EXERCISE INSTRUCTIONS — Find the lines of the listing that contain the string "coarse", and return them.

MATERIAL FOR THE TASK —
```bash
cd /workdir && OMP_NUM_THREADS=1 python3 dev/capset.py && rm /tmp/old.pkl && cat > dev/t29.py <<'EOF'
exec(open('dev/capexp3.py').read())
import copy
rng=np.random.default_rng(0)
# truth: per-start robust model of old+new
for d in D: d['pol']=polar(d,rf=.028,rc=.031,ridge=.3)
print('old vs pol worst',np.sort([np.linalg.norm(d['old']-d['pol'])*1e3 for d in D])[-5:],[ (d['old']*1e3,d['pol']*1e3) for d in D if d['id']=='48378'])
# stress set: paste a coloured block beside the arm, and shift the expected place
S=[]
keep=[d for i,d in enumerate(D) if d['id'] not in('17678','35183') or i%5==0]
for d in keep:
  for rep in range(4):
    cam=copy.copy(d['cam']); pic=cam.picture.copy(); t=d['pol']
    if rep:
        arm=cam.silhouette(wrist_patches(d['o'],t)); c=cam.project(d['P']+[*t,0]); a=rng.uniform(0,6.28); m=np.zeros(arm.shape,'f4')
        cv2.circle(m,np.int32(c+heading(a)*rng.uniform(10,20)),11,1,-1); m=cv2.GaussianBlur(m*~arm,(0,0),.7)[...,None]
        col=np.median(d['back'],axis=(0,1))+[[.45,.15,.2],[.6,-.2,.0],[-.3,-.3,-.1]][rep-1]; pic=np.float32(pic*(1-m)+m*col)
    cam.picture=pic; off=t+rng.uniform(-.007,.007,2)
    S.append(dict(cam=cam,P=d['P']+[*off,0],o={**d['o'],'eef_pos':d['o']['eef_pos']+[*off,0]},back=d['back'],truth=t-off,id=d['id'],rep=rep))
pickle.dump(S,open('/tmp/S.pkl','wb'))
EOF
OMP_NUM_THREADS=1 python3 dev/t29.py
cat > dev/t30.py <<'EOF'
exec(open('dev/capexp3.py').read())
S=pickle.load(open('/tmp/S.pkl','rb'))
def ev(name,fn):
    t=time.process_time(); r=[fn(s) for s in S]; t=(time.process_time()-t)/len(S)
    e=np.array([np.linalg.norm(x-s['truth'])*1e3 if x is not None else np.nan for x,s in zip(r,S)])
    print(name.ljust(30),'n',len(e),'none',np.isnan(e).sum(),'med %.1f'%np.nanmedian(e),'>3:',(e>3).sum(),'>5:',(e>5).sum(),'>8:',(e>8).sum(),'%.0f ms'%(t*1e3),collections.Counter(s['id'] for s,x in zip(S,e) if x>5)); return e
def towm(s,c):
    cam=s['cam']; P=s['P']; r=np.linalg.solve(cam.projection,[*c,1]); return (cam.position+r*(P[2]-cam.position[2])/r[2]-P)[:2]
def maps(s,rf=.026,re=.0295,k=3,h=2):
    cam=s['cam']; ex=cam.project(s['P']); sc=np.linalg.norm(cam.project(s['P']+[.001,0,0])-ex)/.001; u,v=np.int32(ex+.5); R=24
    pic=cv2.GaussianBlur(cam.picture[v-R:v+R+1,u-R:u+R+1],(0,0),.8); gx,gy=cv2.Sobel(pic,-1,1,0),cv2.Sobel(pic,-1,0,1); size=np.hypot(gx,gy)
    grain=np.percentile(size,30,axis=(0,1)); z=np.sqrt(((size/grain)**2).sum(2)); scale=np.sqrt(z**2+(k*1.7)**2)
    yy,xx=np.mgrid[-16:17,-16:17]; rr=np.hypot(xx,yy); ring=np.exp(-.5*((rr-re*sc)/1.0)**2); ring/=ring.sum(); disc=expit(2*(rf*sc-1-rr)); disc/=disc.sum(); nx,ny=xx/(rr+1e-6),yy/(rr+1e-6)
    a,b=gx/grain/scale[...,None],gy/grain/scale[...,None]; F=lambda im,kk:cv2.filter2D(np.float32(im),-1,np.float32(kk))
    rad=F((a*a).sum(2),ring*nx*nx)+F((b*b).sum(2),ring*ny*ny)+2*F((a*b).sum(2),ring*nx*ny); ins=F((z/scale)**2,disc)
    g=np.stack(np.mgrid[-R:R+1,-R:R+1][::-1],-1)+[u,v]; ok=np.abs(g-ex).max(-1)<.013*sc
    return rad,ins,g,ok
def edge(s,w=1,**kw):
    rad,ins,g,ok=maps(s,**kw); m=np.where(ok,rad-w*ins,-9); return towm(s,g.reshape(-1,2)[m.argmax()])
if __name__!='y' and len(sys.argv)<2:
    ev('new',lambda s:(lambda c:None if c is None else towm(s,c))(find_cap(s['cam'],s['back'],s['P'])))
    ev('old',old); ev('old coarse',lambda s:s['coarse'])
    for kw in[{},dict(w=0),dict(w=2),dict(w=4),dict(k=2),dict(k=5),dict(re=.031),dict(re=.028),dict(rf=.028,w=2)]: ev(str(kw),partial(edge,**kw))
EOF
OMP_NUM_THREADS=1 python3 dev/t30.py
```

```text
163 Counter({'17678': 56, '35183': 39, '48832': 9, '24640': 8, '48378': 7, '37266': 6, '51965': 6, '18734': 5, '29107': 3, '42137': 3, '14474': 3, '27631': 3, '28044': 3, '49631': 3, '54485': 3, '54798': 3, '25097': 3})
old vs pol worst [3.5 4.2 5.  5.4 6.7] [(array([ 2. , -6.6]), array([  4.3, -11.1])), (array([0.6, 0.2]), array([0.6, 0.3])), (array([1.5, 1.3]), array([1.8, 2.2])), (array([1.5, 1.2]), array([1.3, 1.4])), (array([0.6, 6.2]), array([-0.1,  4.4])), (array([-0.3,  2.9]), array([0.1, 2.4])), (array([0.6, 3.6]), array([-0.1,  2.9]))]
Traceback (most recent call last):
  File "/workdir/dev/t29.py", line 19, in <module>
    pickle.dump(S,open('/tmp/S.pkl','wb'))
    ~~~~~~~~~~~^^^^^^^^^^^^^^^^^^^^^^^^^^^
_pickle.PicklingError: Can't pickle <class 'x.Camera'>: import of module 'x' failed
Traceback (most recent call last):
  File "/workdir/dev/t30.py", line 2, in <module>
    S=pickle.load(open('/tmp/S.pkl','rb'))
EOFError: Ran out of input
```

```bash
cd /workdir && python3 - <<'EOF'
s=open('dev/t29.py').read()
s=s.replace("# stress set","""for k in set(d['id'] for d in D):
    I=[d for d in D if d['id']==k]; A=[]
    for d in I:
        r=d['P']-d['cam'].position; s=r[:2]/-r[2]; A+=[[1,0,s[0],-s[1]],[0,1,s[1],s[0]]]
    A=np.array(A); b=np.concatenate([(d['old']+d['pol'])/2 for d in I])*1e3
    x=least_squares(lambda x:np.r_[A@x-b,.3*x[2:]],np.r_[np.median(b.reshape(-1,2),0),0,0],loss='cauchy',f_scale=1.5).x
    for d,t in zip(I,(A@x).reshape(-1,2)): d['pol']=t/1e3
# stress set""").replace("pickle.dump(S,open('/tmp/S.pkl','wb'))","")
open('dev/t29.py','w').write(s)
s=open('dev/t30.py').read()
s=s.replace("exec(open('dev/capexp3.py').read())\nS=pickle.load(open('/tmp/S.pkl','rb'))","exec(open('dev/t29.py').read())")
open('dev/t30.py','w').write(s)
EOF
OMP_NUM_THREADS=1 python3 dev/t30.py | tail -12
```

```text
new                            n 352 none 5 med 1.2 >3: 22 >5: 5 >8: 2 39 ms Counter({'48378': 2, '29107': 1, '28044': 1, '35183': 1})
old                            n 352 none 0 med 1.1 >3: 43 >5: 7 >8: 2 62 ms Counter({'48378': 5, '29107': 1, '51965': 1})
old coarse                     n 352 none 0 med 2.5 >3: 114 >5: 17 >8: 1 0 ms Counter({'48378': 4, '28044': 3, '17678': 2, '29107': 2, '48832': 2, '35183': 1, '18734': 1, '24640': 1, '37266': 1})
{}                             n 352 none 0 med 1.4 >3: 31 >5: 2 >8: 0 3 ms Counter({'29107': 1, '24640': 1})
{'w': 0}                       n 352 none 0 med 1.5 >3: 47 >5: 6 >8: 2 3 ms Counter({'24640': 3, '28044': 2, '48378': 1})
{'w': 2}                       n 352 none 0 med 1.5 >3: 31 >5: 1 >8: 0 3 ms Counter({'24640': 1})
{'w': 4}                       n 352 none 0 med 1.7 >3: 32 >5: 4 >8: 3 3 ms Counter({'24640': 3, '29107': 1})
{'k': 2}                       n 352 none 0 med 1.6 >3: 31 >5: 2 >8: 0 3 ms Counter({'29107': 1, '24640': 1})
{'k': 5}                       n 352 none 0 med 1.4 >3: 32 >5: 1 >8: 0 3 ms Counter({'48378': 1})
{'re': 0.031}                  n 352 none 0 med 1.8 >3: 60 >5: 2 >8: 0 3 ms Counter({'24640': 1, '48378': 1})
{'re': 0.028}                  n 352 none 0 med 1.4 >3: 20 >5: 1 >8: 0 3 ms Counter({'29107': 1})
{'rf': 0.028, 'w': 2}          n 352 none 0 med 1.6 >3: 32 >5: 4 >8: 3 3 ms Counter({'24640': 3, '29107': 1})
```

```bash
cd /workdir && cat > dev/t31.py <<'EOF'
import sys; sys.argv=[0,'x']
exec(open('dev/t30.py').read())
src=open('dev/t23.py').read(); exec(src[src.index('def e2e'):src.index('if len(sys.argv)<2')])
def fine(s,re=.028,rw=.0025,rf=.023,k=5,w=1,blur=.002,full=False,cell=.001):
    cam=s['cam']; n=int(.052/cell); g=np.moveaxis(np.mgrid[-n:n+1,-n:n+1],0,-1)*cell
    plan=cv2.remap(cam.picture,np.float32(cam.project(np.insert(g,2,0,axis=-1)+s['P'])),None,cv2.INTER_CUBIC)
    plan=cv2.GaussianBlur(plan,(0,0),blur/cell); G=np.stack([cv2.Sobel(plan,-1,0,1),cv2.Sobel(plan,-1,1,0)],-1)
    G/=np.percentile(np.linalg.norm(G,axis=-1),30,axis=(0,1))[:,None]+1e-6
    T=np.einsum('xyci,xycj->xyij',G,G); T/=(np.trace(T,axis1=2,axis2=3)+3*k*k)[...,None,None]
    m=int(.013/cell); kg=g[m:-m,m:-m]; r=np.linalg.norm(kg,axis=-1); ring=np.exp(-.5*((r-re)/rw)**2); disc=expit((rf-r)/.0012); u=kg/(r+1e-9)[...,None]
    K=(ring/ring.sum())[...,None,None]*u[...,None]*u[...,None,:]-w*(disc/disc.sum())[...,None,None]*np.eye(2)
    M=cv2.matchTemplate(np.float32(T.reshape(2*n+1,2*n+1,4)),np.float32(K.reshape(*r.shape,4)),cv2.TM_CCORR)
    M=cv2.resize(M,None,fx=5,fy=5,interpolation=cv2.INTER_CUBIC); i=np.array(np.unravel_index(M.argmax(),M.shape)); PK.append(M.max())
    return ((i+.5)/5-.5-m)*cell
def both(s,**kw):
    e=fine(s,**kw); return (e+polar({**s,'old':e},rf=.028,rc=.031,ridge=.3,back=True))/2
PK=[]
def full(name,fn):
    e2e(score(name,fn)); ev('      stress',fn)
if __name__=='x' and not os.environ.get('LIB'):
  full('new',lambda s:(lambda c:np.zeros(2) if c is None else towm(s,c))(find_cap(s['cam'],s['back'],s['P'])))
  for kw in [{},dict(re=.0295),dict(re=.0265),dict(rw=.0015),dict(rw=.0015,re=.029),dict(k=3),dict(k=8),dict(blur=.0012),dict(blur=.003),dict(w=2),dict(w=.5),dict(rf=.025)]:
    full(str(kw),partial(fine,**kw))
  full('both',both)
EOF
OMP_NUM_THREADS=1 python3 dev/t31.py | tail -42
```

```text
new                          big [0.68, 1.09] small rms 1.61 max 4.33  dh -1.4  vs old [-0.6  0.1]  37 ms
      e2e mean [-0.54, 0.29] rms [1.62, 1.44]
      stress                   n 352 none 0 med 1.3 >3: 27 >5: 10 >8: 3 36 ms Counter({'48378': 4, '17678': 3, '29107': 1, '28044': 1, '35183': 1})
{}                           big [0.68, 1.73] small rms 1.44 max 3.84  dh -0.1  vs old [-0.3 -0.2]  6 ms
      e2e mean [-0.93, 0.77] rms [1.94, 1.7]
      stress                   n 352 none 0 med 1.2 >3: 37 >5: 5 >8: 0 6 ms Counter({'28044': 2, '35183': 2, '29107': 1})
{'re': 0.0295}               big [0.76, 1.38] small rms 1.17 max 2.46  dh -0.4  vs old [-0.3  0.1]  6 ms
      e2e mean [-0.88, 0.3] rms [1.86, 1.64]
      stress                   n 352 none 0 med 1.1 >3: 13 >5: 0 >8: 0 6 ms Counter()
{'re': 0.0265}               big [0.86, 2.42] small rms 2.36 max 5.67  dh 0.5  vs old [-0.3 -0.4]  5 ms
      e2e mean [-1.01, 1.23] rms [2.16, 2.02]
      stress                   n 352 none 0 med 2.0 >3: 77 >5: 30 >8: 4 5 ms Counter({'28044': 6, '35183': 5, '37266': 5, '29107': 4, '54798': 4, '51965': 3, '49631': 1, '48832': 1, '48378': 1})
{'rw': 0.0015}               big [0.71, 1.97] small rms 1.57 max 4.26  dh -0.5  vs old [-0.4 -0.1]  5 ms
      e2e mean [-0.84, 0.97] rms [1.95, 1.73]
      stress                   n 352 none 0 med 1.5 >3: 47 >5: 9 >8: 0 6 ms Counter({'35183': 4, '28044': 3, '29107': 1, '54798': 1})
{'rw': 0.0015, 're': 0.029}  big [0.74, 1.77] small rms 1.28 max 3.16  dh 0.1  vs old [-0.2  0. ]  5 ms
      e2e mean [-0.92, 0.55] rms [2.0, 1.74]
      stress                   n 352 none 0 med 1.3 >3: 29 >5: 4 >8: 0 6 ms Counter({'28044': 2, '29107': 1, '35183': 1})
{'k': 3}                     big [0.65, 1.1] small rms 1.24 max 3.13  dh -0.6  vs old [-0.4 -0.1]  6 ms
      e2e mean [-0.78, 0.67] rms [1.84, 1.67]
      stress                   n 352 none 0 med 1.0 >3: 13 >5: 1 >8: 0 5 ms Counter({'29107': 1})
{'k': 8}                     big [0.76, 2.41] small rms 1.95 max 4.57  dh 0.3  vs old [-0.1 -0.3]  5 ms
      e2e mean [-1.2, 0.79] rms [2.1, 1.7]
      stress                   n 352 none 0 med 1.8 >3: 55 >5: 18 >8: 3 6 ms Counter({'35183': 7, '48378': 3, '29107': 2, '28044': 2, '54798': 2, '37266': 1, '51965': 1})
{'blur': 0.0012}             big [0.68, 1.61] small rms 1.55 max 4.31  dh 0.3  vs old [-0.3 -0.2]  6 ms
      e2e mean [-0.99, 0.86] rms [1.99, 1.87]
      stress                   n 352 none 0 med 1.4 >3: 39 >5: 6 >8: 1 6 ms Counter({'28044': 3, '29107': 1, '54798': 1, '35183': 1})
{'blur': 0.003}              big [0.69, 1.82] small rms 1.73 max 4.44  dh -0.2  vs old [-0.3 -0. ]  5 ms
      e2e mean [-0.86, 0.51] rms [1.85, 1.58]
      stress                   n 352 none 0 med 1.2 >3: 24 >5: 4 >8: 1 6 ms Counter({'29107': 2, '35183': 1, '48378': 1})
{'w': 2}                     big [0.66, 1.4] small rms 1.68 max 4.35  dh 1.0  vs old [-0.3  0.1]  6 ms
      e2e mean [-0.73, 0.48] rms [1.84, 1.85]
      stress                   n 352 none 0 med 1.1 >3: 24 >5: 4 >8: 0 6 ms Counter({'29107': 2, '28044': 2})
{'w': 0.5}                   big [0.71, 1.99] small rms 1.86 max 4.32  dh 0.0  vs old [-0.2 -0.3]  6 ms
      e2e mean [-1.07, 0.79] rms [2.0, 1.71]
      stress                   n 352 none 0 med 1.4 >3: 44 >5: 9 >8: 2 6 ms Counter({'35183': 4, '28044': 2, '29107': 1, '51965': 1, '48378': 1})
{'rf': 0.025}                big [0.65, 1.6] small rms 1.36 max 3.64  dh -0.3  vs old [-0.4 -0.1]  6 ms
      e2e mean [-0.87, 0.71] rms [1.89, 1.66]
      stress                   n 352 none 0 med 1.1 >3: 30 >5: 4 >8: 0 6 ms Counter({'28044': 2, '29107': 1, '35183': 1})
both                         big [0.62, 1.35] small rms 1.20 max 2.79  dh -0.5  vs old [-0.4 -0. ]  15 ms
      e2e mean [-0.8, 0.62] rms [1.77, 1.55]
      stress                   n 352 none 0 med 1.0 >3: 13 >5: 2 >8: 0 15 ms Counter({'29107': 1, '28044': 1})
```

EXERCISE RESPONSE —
    ev('old',old); ev('old coarse',lambda s:s['coarse'])
old coarse                     n 352 none 0 med 2.5 >3: 114 >5: 17 >8: 1 0 ms Counter({'48378': 4, '28044': 3, '17678': 2, '29107': 2, '48832': 2, '35183': 1, '18734': 1, '24640': 1, '37266': 1})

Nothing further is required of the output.